The Convert – Reviews

The Chicago Tribune
Review: The Convert: A Tale of Exile and Extremism
Eric Banks / May 21, 2011

Baker creates a complex portrait of the young [Margaret Marcus / Maryam Jameelah]. She is a sensitive, mostly friendless child who bristles at her family’s lack of spirituality, develops an abiding sense of moral absolutism, and becomes fascinated, then obsessed, with Arab culture, particularly the fate of the Palestinians following Israeli statehood and the Suez Canal crisis. But she also finds a querulous and tempestuous Peggy, whose growing estrangement and angry tirades end in a nervous breakdown during her first year in college, an eventual diagnosis of schizophrenia, and commitment to a ghoulish string of appalling psychiatric wards. The solution she sought in Islam wasn’t only spiritual. But these are only clues. The deeper Baker probes, the more the mystery of Jameelah’s story grows.
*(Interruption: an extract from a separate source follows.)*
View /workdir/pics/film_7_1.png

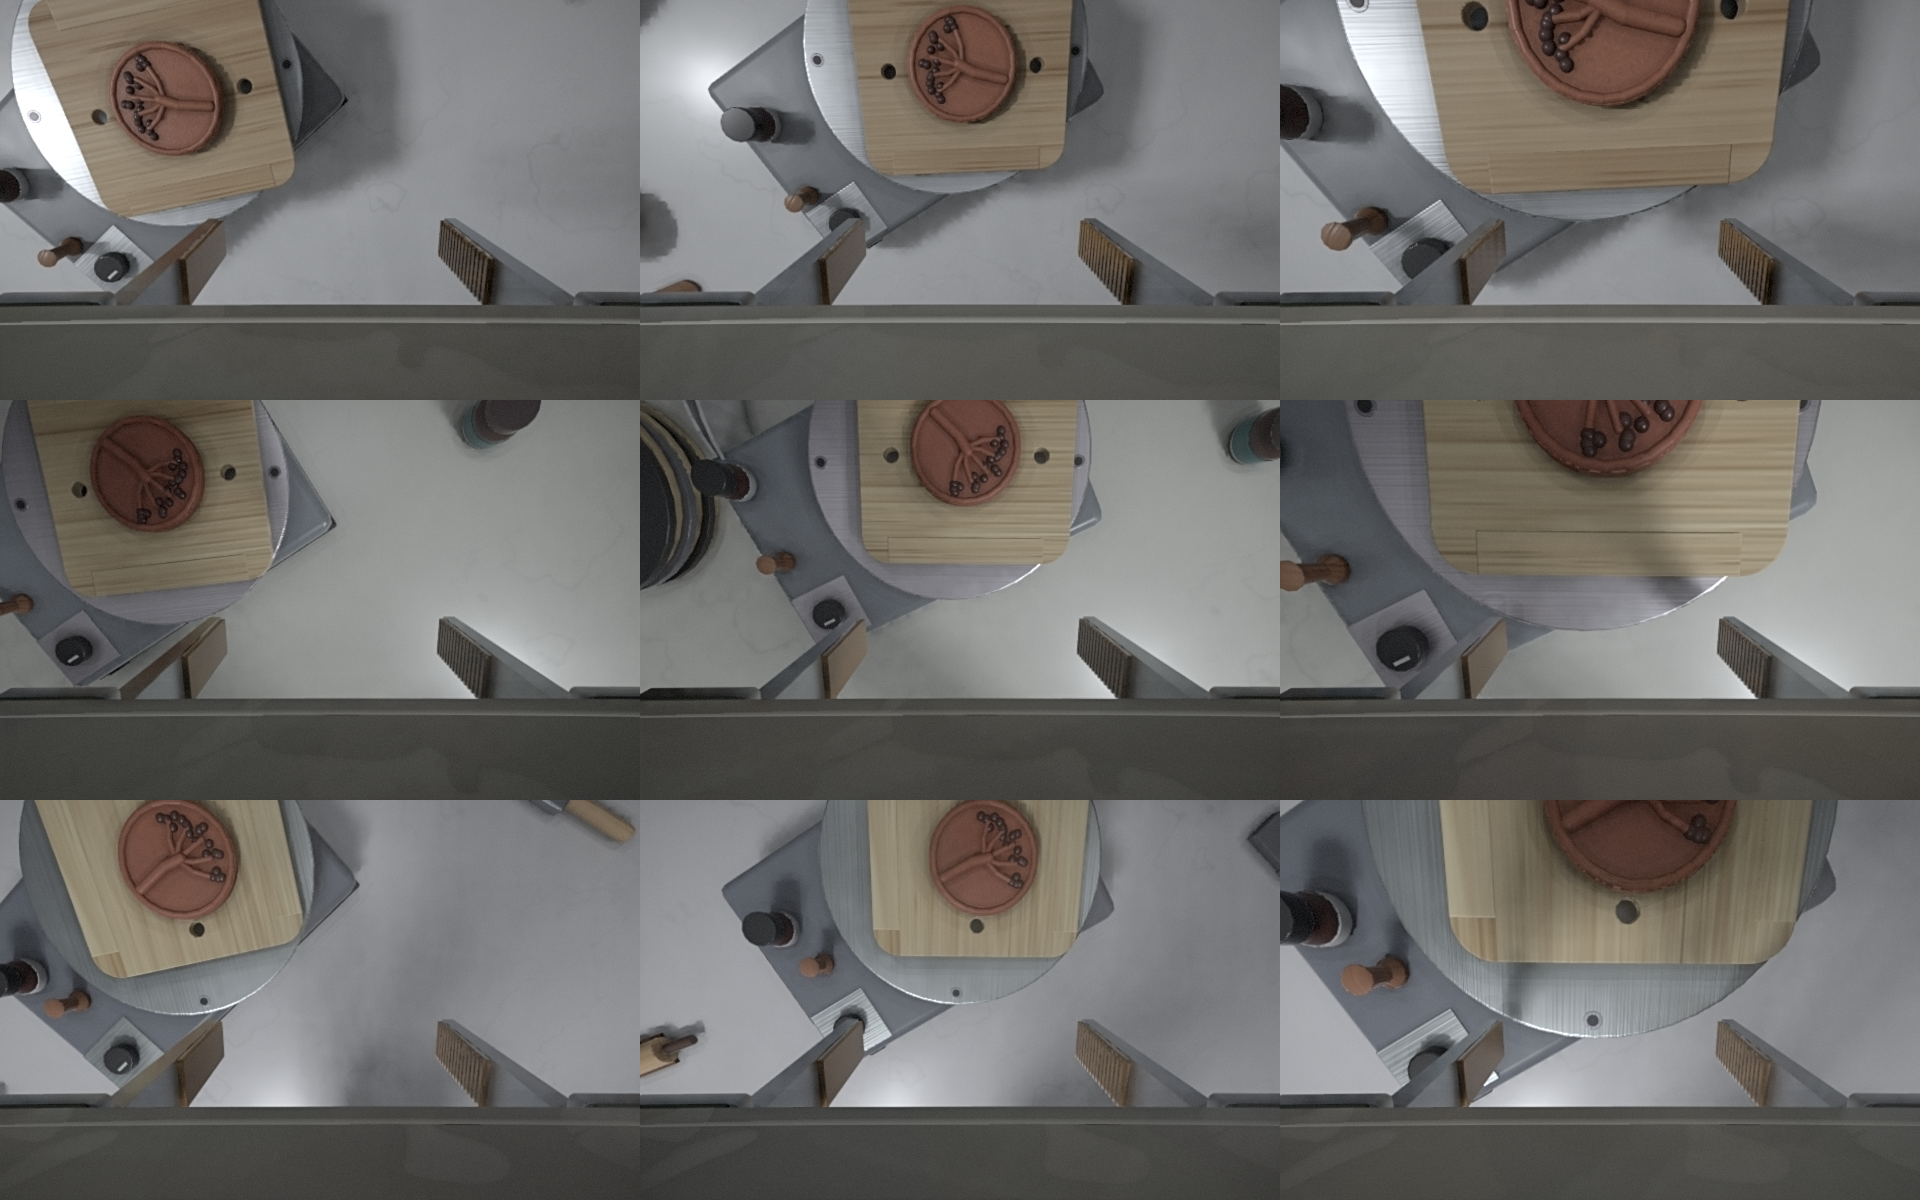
In her letters, her subject is a provocative narrator of her own life, setting forth in remarkable clarity her experiences and the reasons she made the choices that she did. […]Baker has subtitled her book “a parable,” and it does raise fascinating questions about the relations of the West and Islam, about religion, freedom, and choice, but it’s a parable as well about the quixotic search for certainty, both by Baker, who realizes its futility, and by Jameelah, who finally remains a true believer. Or so it seems. Mindful of the cul-de-sacs she’s navigating, Baker has constructed “The Convert” in a roundabout way, with a reflexive narrative that keeps undermining itself in the process of its unfolding. […] For all its inside-out structure, Baker’s book remarkably mirrors Jameelah’s vexing life.